DriveNets is closer to the brass ring from an implementation perspective, for sure.  The ONF’s programmable network concept is a contender, but at a distance that’s created by the inertia of the standards process and the necessary loss of differentiation that implementing a standard creates.  The Open RAN initiative is the real contender.  The concept of the Open RAN control plane in general, and the RAN Intelligent Controller (RIC) in particular, could be a jumping-off point to incorporating some of the IP control plane features into (in effect) the 5G control plane.  DriveNets eats routing from below, and has taken some real steps in the right direction. Open RAN eats it from above, and 5G has a lot of budget behind it that Open RAN could co-opt.

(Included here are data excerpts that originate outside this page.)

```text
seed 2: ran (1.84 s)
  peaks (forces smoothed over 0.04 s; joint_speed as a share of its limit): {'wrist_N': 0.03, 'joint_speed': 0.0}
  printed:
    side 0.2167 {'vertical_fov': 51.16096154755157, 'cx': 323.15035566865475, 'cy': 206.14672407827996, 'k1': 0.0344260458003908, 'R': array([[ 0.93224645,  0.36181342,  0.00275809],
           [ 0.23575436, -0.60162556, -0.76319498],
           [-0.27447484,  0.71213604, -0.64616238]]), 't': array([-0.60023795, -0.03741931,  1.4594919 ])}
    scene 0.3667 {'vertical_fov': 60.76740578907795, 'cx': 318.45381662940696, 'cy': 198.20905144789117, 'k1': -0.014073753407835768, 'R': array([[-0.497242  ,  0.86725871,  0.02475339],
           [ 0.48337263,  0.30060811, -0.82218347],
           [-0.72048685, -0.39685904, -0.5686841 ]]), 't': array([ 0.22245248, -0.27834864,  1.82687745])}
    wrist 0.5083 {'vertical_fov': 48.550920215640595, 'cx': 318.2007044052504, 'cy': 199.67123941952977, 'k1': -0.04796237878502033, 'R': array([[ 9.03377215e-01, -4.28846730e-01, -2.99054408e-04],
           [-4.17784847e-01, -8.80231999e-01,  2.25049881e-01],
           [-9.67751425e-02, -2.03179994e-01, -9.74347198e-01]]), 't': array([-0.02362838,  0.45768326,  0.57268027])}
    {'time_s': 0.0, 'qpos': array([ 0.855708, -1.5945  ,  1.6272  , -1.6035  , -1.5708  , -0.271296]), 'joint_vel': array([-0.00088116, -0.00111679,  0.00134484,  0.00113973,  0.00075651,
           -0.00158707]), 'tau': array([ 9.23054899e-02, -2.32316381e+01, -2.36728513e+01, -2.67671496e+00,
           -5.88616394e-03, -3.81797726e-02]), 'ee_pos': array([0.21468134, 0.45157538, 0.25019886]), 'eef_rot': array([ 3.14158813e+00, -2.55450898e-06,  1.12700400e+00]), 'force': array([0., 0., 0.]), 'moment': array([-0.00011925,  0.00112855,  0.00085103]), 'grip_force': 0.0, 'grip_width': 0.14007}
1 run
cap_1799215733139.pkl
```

If consolation of all control planes is the goal, I think we can rule out standards as a source of progress—it takes too long.  Operators tend to find refuge in standardization when they want something (though AT&T has been pretty bold) so they can probably be ruled out too.  That leaves the “open” and “disaggregation” initiatives to carry the water, or hopeful water, in the matter.  I suspect that the value of all of this will be clear by the end of the year, so it’s likely we’ll know by then just who will be leading this approach, or if the whole idea is hung up on tactical concerns and unlikely to be implemented despite my prediction.  That would be a shame because I think the benefits to the network community are significant.